あの森の魔女エリーゼンスが、何に困っているのかと言えば、
「暴漢に襲われて、酷い目に逢わされそうで……」
「はあ」
どういうことだ。マルクの頭上には、疑問符がいっぱいだった。
彼女の実力であれば、ゴロツキを三人吹っ飛ばすことなどたやすいはず。
現に先日、エリーゼンスは賊の親分を愉快な肥料に変えて見せた。
(いや、待て……ッ)
しかしマルクは、すぐに『彼女の意図』に思い至った。
「場所は?」
「俺の宿屋だ! 雷雨に紛れて、三人組の男が……!」
エリーゼンスは友好的な化け物だ。
下手に出れば、こちらの意図を察してくれる。
「分かりました。あとはお任せください」
「エリーを助けてください!」
保安官たちは先日、エリーの下にお願いをしにいったところじゃないか。
例え暴漢に襲われても、
「任せてください。それが、保安官の仕事ですので。」
これは、エリーからの『回答』であり『試験』なのだ。
法に則れと言ってくるのであれば、『だったらお前らはちゃんと俺を救えるんだな?』という試し行為。

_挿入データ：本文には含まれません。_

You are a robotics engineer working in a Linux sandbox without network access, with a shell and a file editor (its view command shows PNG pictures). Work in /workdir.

─────素晴らしい心がけだ、マルク保安官。次は俺の手を煩わせるようなことにならないと良いな。
エリーゼンスの台詞が、マルクの胸で反芻される。
それは人を小ばかにしたような、冗談でも言うようなテンション。
「上等じゃないか、エリーゼンス」
この雨の中では、銃は使えない。だが、そんなことはどうとでもなる。
マルクは意気揚々と、剣を携えてチャーリーの宿屋へと向かっていった。